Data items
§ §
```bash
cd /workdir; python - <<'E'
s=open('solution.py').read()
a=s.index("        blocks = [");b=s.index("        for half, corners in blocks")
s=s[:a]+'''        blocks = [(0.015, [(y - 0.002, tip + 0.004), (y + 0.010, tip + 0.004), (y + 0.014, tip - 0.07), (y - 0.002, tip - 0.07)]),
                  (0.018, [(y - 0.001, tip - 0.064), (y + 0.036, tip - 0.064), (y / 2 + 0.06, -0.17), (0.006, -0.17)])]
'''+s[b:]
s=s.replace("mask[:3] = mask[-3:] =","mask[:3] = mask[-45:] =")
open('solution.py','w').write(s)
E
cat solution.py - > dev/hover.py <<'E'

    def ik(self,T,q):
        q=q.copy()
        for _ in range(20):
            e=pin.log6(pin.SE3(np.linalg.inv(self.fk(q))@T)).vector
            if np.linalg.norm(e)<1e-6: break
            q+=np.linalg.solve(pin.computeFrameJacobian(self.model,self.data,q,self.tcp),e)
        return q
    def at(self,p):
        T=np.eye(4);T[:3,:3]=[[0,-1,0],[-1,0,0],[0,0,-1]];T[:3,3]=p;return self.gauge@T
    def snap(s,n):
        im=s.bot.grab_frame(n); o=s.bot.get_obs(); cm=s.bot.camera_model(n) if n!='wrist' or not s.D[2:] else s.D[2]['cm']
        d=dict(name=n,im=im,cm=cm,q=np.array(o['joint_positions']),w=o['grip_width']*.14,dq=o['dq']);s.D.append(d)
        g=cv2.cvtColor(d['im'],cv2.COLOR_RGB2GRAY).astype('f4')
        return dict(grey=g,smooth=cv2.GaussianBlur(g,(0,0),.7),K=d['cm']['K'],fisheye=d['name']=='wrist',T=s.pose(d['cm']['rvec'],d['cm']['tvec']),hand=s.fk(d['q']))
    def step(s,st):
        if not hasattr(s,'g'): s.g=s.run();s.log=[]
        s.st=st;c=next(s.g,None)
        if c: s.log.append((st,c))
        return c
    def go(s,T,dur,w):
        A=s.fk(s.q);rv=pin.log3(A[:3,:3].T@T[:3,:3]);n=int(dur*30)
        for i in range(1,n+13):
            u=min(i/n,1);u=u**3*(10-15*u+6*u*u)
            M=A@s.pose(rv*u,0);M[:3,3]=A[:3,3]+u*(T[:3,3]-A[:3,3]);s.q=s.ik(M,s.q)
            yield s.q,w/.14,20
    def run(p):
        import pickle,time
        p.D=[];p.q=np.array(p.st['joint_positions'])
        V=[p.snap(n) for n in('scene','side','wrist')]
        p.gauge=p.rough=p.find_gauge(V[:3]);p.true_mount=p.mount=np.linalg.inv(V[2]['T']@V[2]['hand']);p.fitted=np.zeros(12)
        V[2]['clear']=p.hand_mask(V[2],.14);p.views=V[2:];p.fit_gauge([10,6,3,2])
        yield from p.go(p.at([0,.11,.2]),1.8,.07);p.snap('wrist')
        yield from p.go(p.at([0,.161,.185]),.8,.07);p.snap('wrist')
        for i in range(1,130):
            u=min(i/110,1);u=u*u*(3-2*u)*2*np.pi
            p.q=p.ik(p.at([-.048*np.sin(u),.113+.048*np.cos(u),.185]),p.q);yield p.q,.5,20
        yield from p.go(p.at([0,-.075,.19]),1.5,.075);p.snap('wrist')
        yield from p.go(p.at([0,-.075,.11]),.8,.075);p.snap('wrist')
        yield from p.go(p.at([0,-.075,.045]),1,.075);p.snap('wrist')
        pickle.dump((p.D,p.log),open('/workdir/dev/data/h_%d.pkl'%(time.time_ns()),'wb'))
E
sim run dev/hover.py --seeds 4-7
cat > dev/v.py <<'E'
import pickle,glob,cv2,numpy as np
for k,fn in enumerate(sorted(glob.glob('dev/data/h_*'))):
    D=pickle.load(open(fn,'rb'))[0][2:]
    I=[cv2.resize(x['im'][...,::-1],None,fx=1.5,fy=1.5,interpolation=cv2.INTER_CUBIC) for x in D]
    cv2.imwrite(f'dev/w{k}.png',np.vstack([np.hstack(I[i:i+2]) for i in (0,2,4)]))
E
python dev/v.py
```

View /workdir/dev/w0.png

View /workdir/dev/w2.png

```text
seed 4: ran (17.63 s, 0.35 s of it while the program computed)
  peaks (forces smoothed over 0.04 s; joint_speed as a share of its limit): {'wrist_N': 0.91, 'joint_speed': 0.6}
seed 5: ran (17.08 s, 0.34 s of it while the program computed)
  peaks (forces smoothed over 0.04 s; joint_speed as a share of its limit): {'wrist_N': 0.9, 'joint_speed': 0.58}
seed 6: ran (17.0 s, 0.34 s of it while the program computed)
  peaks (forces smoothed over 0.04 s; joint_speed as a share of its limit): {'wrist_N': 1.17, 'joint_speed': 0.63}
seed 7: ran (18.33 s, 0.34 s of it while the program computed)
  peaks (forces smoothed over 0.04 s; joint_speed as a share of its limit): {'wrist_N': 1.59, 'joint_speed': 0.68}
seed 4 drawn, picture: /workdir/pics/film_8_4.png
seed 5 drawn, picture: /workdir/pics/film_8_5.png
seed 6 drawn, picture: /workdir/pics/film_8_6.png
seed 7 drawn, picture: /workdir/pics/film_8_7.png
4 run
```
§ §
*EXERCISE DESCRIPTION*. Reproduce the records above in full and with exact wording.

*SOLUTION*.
```bash
cd /workdir; python - <<'E'
s=open('solution.py').read()
a=s.index("        blocks = [");b=s.index("        for half, corners in blocks")
s=s[:a]+'''        blocks = [(0.015, [(y - 0.002, tip + 0.004), (y + 0.010, tip + 0.004), (y + 0.014, tip - 0.07), (y - 0.002, tip - 0.07)]),
                  (0.018, [(y - 0.001, tip - 0.064), (y + 0.036, tip - 0.064), (y / 2 + 0.06, -0.17), (0.006, -0.17)])]
'''+s[b:]
s=s.replace("mask[:3] = mask[-3:] =","mask[:3] = mask[-45:] =")
open('solution.py','w').write(s)
E
cat solution.py - > dev/hover.py <<'E'

    def ik(self,T,q):
        q=q.copy()
        for _ in range(20):
            e=pin.log6(pin.SE3(np.linalg.inv(self.fk(q))@T)).vector
            if np.linalg.norm(e)<1e-6: break
            q+=np.linalg.solve(pin.computeFrameJacobian(self.model,self.data,q,self.tcp),e)
        return q
    def at(self,p):
        T=np.eye(4);T[:3,:3]=[[0,-1,0],[-1,0,0],[0,0,-1]];T[:3,3]=p;return self.gauge@T
    def snap(s,n):
        im=s.bot.grab_frame(n); o=s.bot.get_obs(); cm=s.bot.camera_model(n) if n!='wrist' or not s.D[2:] else s.D[2]['cm']
        d=dict(name=n,im=im,cm=cm,q=np.array(o['joint_positions']),w=o['grip_width']*.14,dq=o['dq']);s.D.append(d)
        g=cv2.cvtColor(d['im'],cv2.COLOR_RGB2GRAY).astype('f4')
        return dict(grey=g,smooth=cv2.GaussianBlur(g,(0,0),.7),K=d['cm']['K'],fisheye=d['name']=='wrist',T=s.pose(d['cm']['rvec'],d['cm']['tvec']),hand=s.fk(d['q']))
    def step(s,st):
        if not hasattr(s,'g'): s.g=s.run();s.log=[]
        s.st=st;c=next(s.g,None)
        if c: s.log.append((st,c))
        return c
    def go(s,T,dur,w):
        A=s.fk(s.q);rv=pin.log3(A[:3,:3].T@T[:3,:3]);n=int(dur*30)
        for i in range(1,n+13):
            u=min(i/n,1);u=u**3*(10-15*u+6*u*u)
            M=A@s.pose(rv*u,0);M[:3,3]=A[:3,3]+u*(T[:3,3]-A[:3,3]);s.q=s.ik(M,s.q)
            yield s.q,w/.14,20
    def run(p):
        import pickle,time
        p.D=[];p.q=np.array(p.st['joint_positions'])
        V=[p.snap(n) for n in('scene','side','wrist')]
        p.gauge=p.rough=p.find_gauge(V[:3]);p.true_mount=p.mount=np.linalg.inv(V[2]['T']@V[2]['hand']);p.fitted=np.zeros(12)
        V[2]['clear']=p.hand_mask(V[2],.14);p.views=V[2:];p.fit_gauge([10,6,3,2])
        yield from p.go(p.at([0,.11,.2]),1.8,.07);p.snap('wrist')
        yield from p.go(p.at([0,.161,.185]),.8,.07);p.snap('wrist')
        for i in range(1,130):
            u=min(i/110,1);u=u*u*(3-2*u)*2*np.pi
            p.q=p.ik(p.at([-.048*np.sin(u),.113+.048*np.cos(u),.185]),p.q);yield p.q,.5,20
        yield from p.go(p.at([0,-.075,.19]),1.5,.075);p.snap('wrist')
        yield from p.go(p.at([0,-.075,.11]),.8,.075);p.snap('wrist')
        yield from p.go(p.at([0,-.075,.045]),1,.075);p.snap('wrist')
        pickle.dump((p.D,p.log),open('/workdir/dev/data/h_%d.pkl'%(time.time_ns()),'wb'))
E
sim run dev/hover.py --seeds 4-7
cat > dev/v.py <<'E'
import pickle,glob,cv2,numpy as np
for k,fn in enumerate(sorted(glob.glob('dev/data/h_*'))):
    D=pickle.load(open(fn,'rb'))[0][2:]
    I=[cv2.resize(x['im'][...,::-1],None,fx=1.5,fy=1.5,interpolation=cv2.INTER_CUBIC) for x in D]
    cv2.imwrite(f'dev/w{k}.png',np.vstack([np.hstack(I[i:i+2]) for i in (0,2,4)]))
E
python dev/v.py
```

View /workdir/dev/w0.png

View /workdir/dev/w2.png

```text
seed 4: ran (17.63 s, 0.35 s of it while the program computed)
  peaks (forces smoothed over 0.04 s; joint_speed as a share of its limit): {'wrist_N': 0.91, 'joint_speed': 0.6}
seed 5: ran (17.08 s, 0.34 s of it while the program computed)
  peaks (forces smoothed over 0.04 s; joint_speed as a share of its limit): {'wrist_N': 0.9, 'joint_speed': 0.58}
seed 6: ran (17.0 s, 0.34 s of it while the program computed)
  peaks (forces smoothed over 0.04 s; joint_speed as a share of its limit): {'wrist_N': 1.17, 'joint_speed': 0.63}
seed 7: ran (18.33 s, 0.34 s of it while the program computed)
  peaks (forces smoothed over 0.04 s; joint_speed as a share of its limit): {'wrist_N': 1.59, 'joint_speed': 0.68}
seed 4 drawn, picture: /workdir/pics/film_8_4.png
seed 5 drawn, picture: /workdir/pics/film_8_5.png
seed 6 drawn, picture: /workdir/pics/film_8_6.png
seed 7 drawn, picture: /workdir/pics/film_8_7.png
4 run
```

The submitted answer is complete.